Bacall later wrote that when she first met Sinatra in 1945 she said, 'They tell me you have a voice that makes women faint. So make me faint.' He had to like that; her kind of attitude was what had made the Rat Pack work. In March 1958 they became secretly engaged, but Hollywood agent and professional party animal Swifty Lazar was in on the secret and shot his mouth off (perhaps getting his own back at last: for years Sinatra had played unmerciful pranks on the neurotic Lazar). The next day the engagement was in all the papers, whereupon Sinatra dumped Bacall and did not speak to her for several years. He not only rejected one of the most attractive, desirable and intelligent women in Hollywood, but did it in as humiliating a way as possible. Ava was amused, and teased him about it. Two months later he began recording Only The Lonely, with Nelson Riddle, an album that was back up to standard.

Sinatra was getting used to loneliness, a fact of his life, and he now made an album dedicated to his fellow losers (allegedly, it was almost called For Losers Only). The practice was now established of having Cahn and Van Heusen write a title song, but this time the normally glib Cahn had some trouble. 'Session after session without the glimmer of a line,' wrote Van Heusen, who offered to change the melody here and there, but Cahn wouldn't allow it, and said later that he usually refused to write a lyric that came hard, but was glad he'd persevered with 'Only The Lonely', and it is certainly one of their better ones. After a rest from each other, once again Riddle and Sinatra broke new ground together, and later when Riddle was asked which were his favorite albums he'd made with Sinatra, he unhesitatingly named Songs For Swingin' Lovers and Only The Lonely. There is a large orchestra, with lots of Riddle's instrumental felicities, French horns, woodwinds, trombone solos and so forth, yet the album has a minimalist feeling. After the line 'Pardon me, but I gotta run' in 'Angel Eyes', two bassoons make what can only be described as a muttering sound, startlingly apposite; Joe Comfort is back on bass, and nails down 'What's New?' with wonderful grace notes, while the same track (well over five minutes long) also has a pair of trombones, then an oboe during the instrumental bridge. And on the bridge in 'It's A Lonesome Old Town', the strings behind the trombone solo are surreal in the upper reaches of the harmony: the town is not only lonely, it is empty and cold. Carroll Lewis on muted trumpet plays the role Harry Edison played on earlier albums, but he is his own man, more detached, resigned rather than sardonic.

'Willow Weep For Me' could have had a slightly quicker tempo; all the tempi are very slow, as on Where Are You, and in fact the first recording session for this album was aborted after three tracks: at the end of May they were remade and four more were successfully got down with Felix Slatkin conducting (Riddle was allegedly not that good a conductor, and a slow tempo is more difficult to conduct than a swinger). It was at the second session that Sinatra famously failed to negotiate Billy Strayhorn's 'Lush Life', a difficult tune; after three attempts, he can be heard on the master tape walking out of the studio and slamming the door.
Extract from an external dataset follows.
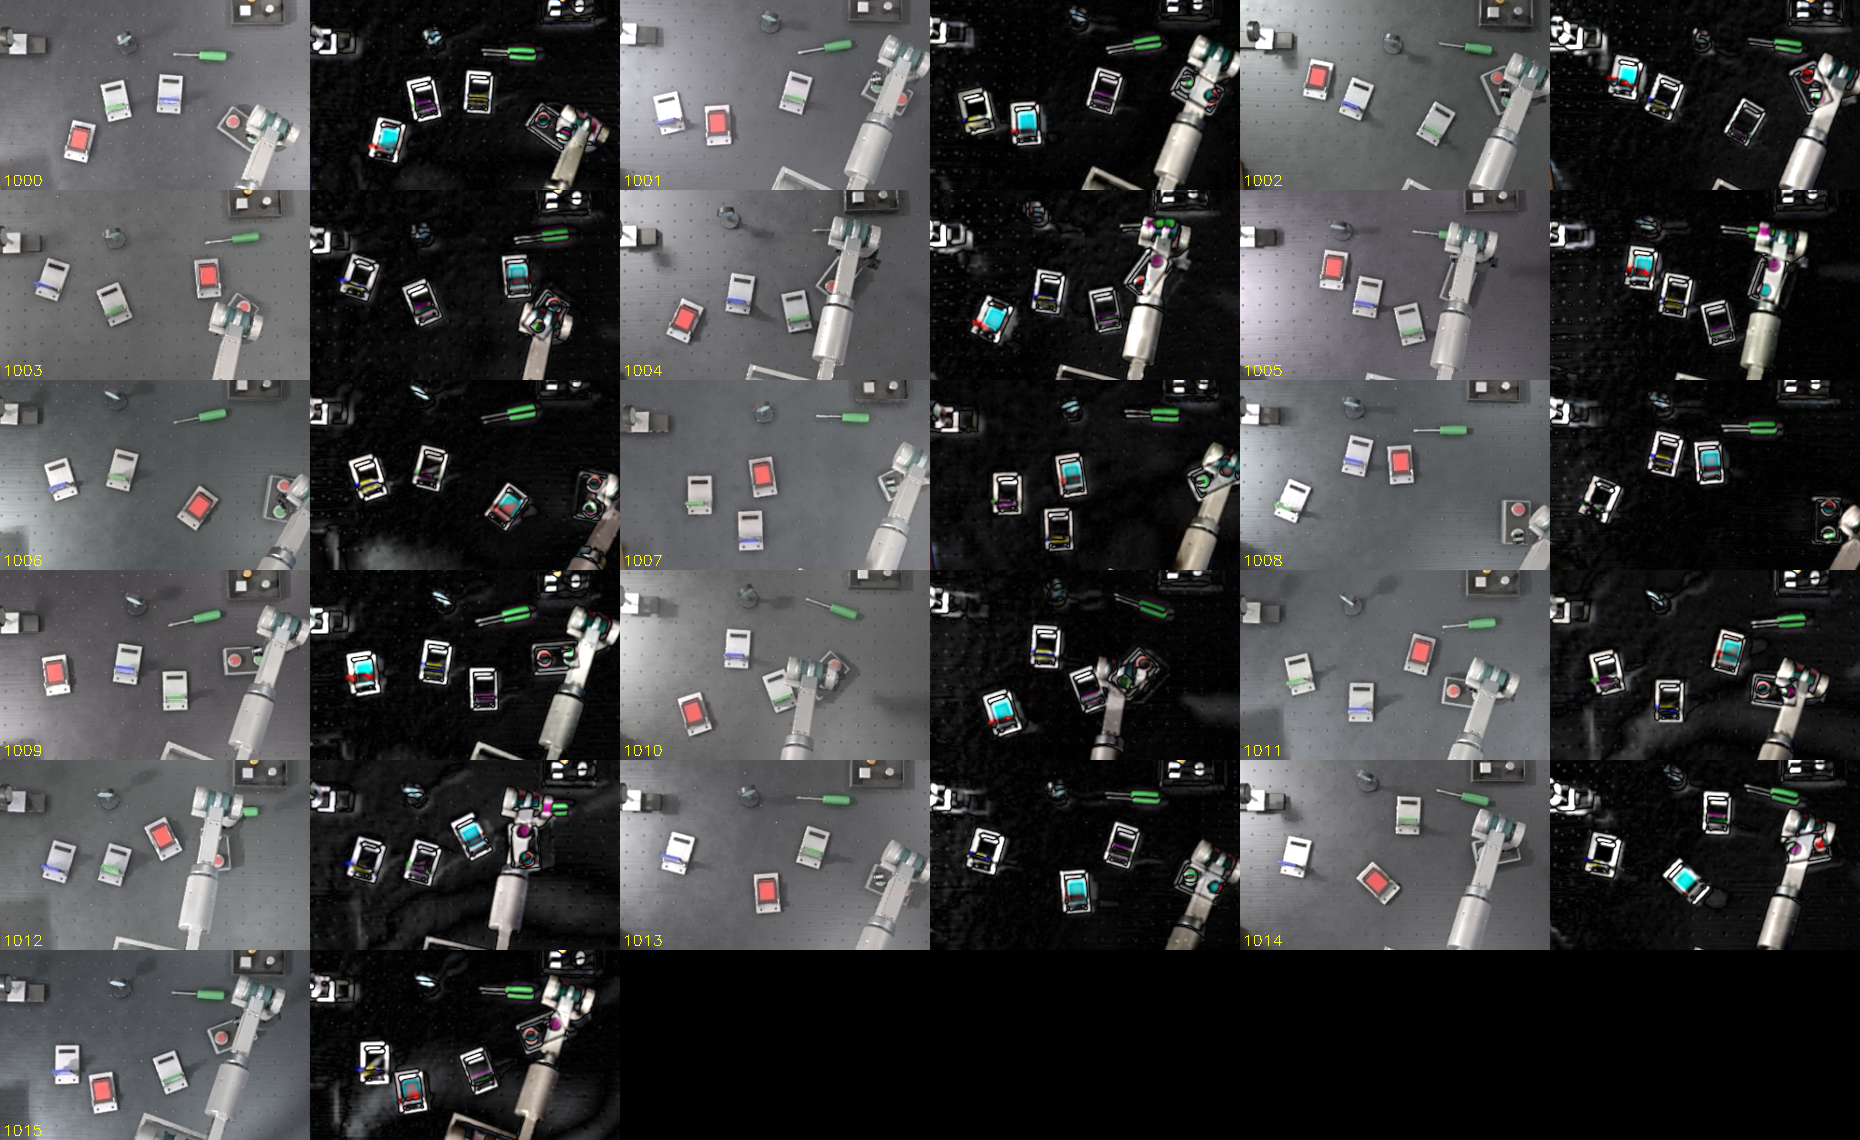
Riddle was back on the podium in June. To me, Gordon Jenkins's 'Goodbye' always sounded simply dreary when Benny Goodman played it (but that may be the influence of the awful Goodman biopic of 1955); here Riddle's arrangement starts with a fat English horn sound (which can be the most mournful sound of all), followed downwards by a cello, then a string bass played arco (with the bow): we think, what song is this? And then Sinatra reveals that it might be a pretty good song after all. (There were two basses at the session, Comfort and Edward Gilbert, probably to do the bowing here and there.) 'Blues In The Night', by Harold Arlen and Johnny Mercer, had six memorable hit versions in 1941-2, and Sinatra may have recorded it with Dorsey, but if he did that version is lost; Rosemary Clooney revived it in 1952. In 1958 Sinatra and Riddle have all the familiar accents in the arrangement, but they are now definitive: it is as though we know what the song means at last, and there is resignation instead of melodrama. Cahn and Styne's 'Guess I'll Hang My Tears Out To Dry' is revived from the Columbia years, with a very affecting solo guitar accompaniment; and the somewhat lugubrious 'Ebb Tide' gets a more convincing performance than one would have thought possible. 'Spring Is Here' and 'Gone With The Wind' are followed by a classic: the first recording of 'One For My Baby' (Arlen and Mercer again) with Bill Miller's piano and minimal orchestral backing. Sinatra had recorded the song in 1947, but here it became his own; it was actually recorded in the studio with a single spot on Sinatra, just as he did it in clubs.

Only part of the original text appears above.